Peres Karen Glazer, Nascimento Gustavo G, Peres Marco Aurelio, Mittinty Murthy N, Demarco Flavio Fernando, Santos Ina Silva, Matijasevich Alicia, Barros Aluisio J D
Australian Research Centre for Population Oral Health, Adelaide Dental School, and
Graduate Program in Dentistry, School of Dentistry, and.
Pediatrics. 2017 Jul;140(1). doi: 10.1542/peds.2016-2943.
Few studies have assessed the effect of breastfeeding, bottle feeding, and sugar consumption on children's dental caries. We investigated whether the duration of breastfeeding is a risk factor for dental caries in the primary dentition, independently of sugar consumption.

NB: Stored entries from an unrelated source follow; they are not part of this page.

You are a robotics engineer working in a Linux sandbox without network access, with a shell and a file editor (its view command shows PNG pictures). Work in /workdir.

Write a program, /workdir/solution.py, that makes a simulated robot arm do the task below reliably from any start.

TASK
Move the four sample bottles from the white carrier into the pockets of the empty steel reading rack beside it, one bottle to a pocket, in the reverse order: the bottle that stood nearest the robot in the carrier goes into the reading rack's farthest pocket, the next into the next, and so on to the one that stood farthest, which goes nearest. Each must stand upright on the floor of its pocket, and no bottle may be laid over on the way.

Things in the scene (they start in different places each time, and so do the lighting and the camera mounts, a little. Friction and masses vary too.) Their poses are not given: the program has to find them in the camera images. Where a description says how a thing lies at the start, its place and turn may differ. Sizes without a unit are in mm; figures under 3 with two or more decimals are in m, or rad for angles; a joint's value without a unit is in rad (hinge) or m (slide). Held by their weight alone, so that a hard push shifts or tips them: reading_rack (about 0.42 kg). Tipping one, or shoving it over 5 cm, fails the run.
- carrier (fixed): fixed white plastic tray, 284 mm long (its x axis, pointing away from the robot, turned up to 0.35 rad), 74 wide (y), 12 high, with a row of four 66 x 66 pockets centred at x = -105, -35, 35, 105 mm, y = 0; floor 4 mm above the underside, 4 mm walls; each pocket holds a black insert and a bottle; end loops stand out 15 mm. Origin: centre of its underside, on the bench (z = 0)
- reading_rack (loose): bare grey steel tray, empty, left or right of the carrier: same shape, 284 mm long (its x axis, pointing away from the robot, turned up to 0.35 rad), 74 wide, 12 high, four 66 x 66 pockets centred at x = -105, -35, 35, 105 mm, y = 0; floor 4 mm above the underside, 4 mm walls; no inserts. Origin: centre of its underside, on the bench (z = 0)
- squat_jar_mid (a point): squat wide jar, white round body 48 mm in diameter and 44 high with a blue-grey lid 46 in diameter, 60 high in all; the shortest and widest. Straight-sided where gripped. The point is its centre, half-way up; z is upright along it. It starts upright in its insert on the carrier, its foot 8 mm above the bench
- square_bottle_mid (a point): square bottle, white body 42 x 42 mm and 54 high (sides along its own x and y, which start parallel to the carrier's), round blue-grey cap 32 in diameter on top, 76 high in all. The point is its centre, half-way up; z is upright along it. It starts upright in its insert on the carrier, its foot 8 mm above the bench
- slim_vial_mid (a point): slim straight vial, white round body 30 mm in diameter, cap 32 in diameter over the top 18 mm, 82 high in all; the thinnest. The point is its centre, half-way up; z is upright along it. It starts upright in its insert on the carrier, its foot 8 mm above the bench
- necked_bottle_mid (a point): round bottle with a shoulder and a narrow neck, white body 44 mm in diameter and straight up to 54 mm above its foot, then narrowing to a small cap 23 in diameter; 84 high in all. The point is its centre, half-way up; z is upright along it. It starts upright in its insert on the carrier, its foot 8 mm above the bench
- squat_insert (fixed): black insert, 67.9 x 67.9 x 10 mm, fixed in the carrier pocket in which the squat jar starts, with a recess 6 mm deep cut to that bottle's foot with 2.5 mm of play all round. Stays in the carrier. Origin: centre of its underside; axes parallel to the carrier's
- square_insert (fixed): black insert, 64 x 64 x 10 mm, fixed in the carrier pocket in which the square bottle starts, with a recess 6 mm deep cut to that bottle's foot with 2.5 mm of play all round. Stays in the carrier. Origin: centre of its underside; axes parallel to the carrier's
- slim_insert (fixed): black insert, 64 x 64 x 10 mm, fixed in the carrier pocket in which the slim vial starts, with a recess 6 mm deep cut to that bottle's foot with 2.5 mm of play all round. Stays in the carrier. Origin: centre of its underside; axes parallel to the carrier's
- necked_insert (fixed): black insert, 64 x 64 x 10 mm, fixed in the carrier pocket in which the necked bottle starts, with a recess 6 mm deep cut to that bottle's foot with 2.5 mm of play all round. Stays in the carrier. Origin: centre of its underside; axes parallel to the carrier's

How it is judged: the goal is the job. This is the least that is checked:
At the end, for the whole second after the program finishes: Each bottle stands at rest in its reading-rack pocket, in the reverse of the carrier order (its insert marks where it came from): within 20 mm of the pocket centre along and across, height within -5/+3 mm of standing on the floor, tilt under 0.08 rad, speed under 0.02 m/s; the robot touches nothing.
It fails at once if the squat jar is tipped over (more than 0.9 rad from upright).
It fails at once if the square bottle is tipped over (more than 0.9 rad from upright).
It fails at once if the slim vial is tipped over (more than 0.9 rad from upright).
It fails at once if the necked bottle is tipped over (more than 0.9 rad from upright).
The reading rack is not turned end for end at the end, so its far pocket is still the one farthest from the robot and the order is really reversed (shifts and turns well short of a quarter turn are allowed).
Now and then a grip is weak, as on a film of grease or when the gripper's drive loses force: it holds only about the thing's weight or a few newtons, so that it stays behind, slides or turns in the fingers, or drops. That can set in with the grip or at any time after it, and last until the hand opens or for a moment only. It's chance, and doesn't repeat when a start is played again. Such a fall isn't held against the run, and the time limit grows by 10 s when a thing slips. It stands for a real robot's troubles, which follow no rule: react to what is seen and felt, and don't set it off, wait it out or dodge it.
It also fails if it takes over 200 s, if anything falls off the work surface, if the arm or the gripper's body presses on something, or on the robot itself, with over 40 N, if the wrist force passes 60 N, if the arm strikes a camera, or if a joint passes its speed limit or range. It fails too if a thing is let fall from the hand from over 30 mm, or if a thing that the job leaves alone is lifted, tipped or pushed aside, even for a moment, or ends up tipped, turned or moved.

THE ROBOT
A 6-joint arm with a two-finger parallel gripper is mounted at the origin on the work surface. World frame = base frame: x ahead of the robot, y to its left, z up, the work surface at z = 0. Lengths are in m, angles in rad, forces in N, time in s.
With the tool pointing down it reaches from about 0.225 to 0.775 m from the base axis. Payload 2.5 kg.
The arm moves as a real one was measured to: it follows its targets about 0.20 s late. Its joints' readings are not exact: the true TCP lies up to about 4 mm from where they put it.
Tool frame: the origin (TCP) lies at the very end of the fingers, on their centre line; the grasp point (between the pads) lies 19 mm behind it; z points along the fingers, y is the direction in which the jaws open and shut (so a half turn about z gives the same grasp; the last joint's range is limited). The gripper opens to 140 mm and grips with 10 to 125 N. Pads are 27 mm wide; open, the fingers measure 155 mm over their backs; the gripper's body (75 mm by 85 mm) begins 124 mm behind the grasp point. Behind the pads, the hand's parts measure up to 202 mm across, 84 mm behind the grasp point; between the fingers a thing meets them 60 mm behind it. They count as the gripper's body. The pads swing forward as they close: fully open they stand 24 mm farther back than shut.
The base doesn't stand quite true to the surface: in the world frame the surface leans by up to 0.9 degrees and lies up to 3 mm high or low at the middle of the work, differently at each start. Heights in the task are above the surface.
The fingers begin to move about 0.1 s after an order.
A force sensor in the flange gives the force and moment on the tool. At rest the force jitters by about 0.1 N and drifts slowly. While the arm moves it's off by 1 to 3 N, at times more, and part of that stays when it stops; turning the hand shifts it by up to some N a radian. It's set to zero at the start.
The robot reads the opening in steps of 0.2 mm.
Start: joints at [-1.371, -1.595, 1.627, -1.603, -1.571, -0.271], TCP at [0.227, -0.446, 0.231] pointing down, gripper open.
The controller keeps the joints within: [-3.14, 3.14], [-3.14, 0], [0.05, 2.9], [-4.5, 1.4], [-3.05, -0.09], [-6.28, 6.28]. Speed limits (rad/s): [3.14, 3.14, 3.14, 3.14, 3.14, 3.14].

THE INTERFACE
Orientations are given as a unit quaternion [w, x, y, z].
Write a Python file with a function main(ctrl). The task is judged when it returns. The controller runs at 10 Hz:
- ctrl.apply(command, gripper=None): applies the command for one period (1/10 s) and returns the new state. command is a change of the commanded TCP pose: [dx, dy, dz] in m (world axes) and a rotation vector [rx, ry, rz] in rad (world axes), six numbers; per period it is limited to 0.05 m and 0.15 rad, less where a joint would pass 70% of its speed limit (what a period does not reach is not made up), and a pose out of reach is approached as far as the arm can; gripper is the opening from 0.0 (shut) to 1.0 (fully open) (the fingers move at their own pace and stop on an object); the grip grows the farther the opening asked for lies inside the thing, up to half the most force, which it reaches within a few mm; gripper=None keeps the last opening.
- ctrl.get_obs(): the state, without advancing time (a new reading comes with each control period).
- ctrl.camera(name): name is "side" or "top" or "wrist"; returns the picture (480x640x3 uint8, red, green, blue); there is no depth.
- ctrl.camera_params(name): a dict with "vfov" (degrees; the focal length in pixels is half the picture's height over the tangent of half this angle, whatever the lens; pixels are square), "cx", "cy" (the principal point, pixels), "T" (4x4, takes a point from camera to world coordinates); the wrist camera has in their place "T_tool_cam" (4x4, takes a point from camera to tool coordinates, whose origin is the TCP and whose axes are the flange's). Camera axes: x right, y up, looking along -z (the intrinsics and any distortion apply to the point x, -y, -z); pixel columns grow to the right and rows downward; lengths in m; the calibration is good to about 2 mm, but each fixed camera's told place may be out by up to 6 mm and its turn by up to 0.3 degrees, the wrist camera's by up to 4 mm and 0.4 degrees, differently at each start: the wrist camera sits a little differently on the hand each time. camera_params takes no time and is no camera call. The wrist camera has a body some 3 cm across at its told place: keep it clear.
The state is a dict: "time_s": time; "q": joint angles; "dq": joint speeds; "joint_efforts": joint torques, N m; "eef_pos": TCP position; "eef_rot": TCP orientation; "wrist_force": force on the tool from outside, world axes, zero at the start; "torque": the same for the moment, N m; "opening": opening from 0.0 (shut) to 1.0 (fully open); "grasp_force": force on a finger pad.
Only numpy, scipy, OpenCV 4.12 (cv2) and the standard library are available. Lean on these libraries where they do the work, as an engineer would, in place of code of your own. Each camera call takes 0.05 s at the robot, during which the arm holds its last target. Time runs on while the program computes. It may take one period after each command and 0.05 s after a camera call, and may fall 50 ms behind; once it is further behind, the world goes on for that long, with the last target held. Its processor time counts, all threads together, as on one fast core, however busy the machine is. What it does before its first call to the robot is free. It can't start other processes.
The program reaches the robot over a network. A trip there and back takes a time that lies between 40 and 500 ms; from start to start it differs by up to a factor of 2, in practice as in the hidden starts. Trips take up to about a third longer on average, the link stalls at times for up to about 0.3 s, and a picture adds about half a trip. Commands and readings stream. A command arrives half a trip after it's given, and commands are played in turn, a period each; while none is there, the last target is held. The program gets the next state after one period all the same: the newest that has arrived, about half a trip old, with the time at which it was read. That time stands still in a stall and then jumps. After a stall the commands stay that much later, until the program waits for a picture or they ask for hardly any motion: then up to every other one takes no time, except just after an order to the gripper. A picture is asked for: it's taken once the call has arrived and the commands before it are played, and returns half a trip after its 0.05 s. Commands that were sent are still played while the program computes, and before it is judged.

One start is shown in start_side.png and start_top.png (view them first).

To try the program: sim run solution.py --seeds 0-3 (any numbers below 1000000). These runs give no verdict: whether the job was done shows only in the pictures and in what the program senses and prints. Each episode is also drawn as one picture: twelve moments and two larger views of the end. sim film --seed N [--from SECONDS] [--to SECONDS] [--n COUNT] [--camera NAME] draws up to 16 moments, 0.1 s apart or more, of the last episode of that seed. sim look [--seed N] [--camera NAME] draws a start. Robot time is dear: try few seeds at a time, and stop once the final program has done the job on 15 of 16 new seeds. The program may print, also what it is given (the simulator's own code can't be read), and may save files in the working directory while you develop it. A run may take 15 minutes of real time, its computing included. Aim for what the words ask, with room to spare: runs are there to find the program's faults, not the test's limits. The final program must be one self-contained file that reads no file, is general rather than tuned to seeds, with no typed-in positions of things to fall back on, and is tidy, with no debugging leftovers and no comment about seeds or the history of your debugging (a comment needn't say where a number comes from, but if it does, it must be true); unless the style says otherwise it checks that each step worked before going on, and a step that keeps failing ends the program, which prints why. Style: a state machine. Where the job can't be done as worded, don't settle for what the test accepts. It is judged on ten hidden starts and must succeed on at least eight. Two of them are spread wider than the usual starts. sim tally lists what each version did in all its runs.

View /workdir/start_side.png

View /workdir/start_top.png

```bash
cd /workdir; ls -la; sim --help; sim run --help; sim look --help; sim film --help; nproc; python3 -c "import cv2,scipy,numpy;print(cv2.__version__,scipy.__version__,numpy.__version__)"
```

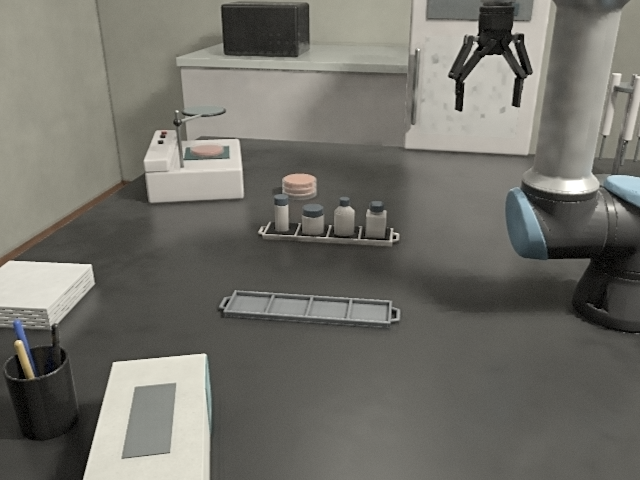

An oral health study ( = 1303) nested in a birth cohort study was carried out in southern Brazil. The average number of decayed, missing, and filled primary tooth surfaces (dmfs) and severe early childhood caries (S-ECC: dmfs ≥6) were investigated at age 5 years. Breastfeeding was the main exposure collected at birth and at 3, 12, and 24 months of age. Data on sugar consumption were collected at 24, 48, and 60 months of age. Marginal structural modeling was used to estimate the controlled direct effect of breastfeeding (0-12, 13-23, and ≥24 months) on dmfs and on S-ECC.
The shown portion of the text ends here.